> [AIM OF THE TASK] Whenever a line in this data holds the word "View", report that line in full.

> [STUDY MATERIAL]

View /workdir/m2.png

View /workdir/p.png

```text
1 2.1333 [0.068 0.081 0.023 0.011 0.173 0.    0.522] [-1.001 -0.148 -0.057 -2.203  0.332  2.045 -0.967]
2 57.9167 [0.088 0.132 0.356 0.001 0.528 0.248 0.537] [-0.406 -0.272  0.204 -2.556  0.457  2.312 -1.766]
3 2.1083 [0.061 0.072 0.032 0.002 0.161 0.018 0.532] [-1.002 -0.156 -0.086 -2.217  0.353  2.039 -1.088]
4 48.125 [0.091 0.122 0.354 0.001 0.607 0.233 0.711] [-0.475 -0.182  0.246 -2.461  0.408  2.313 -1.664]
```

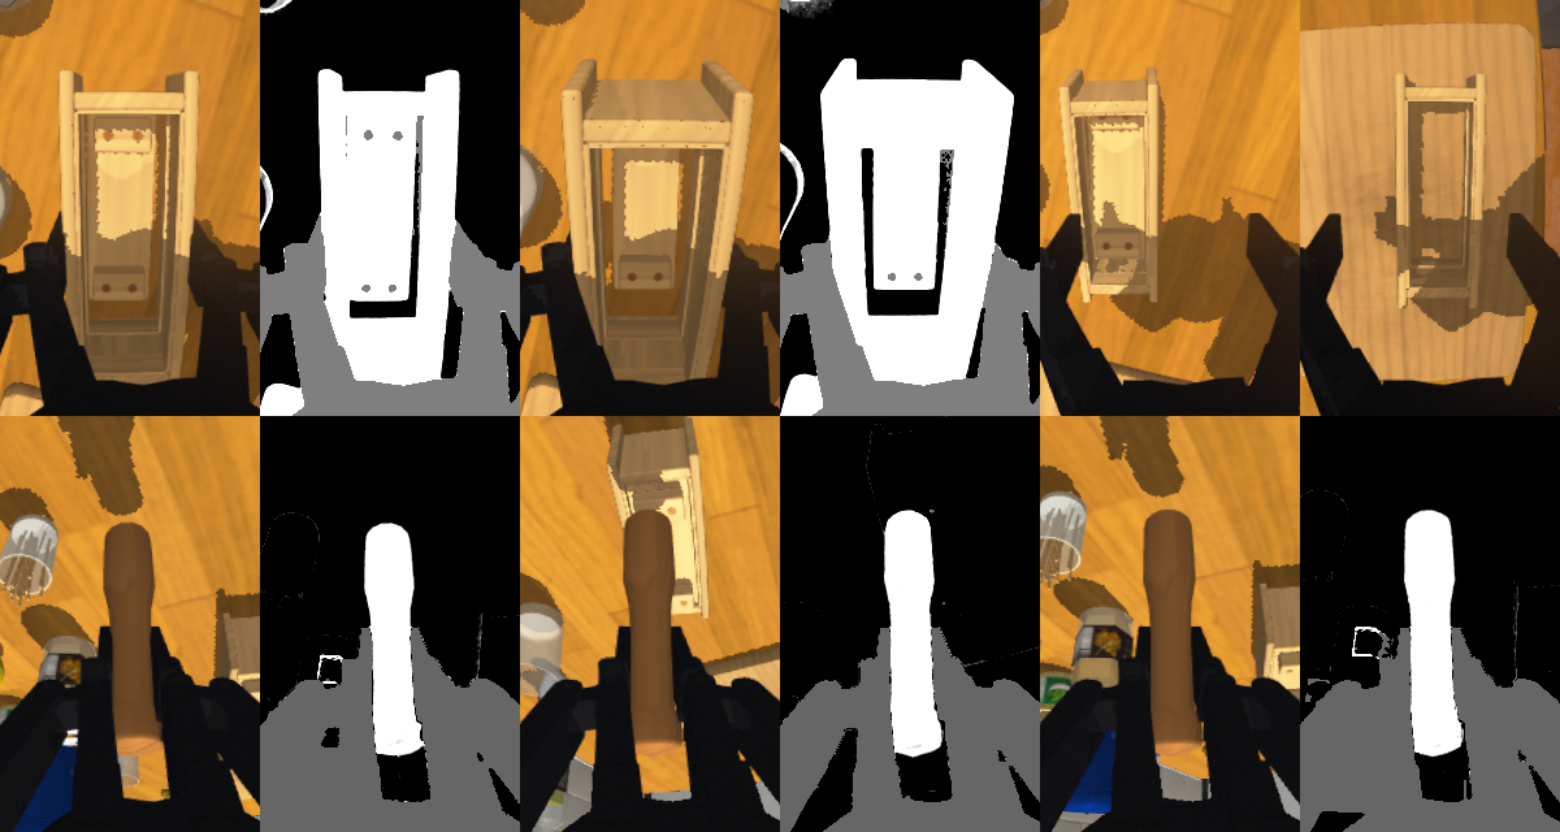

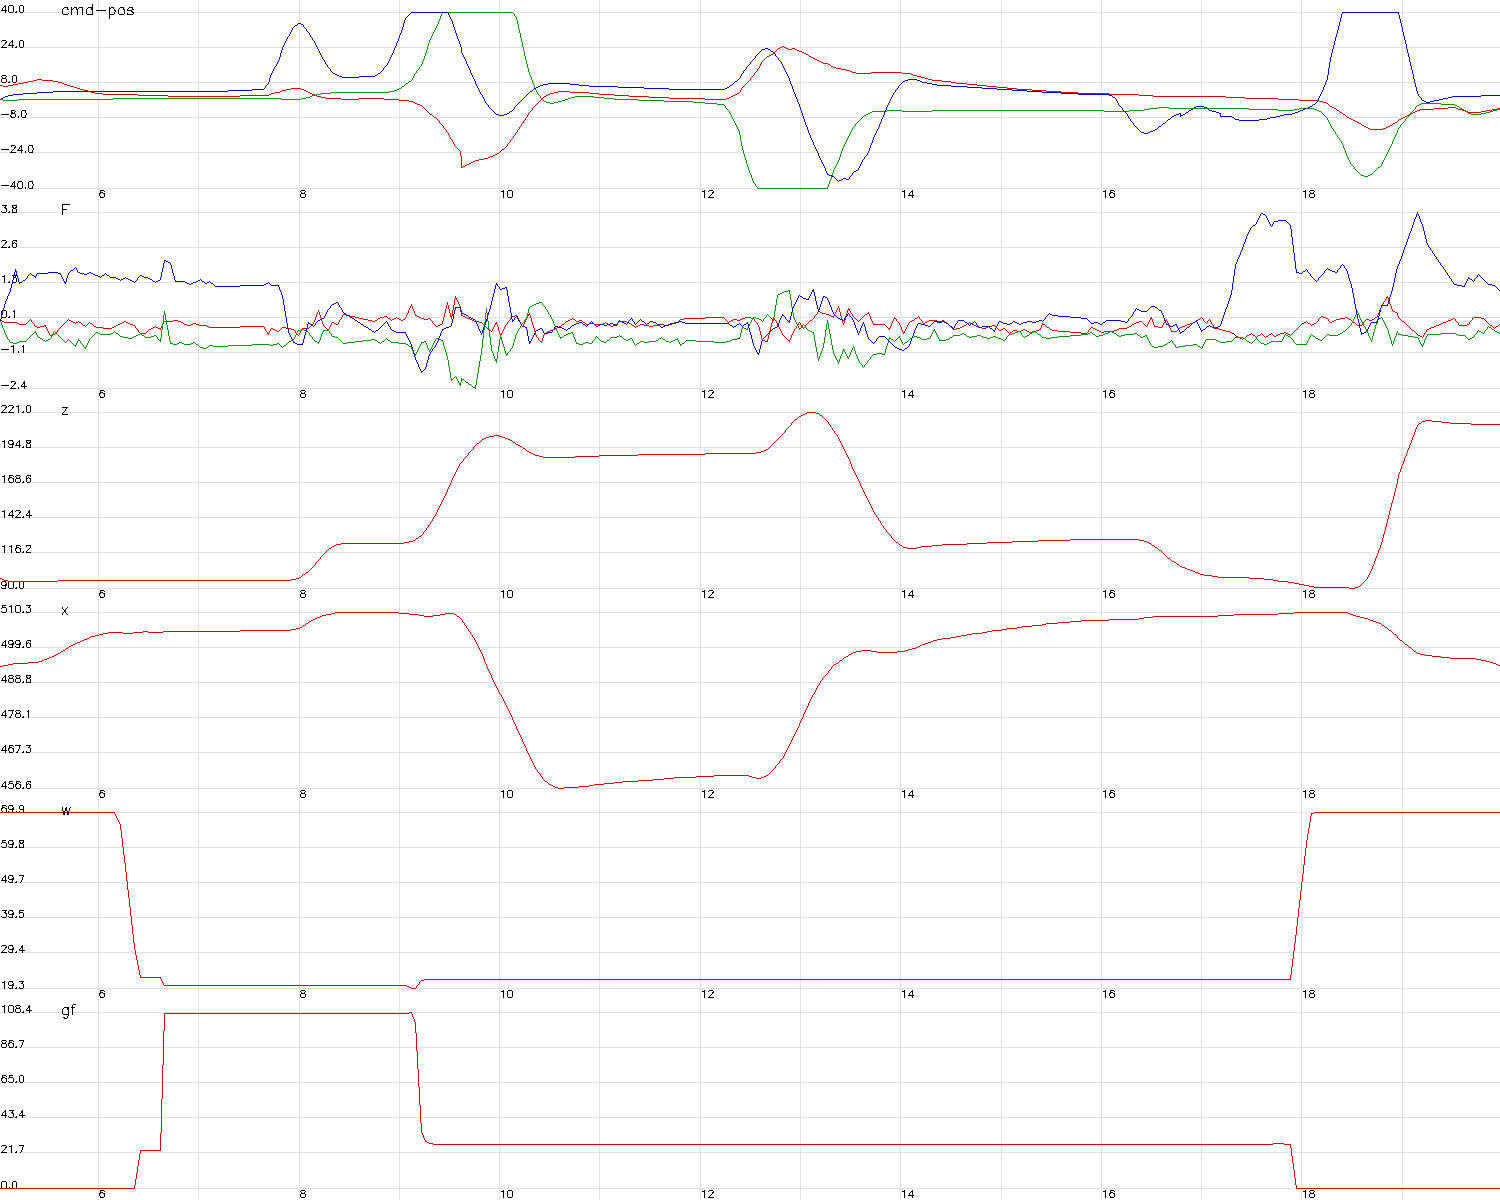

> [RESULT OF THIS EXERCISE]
View /workdir/m2.png
View /workdir/p.png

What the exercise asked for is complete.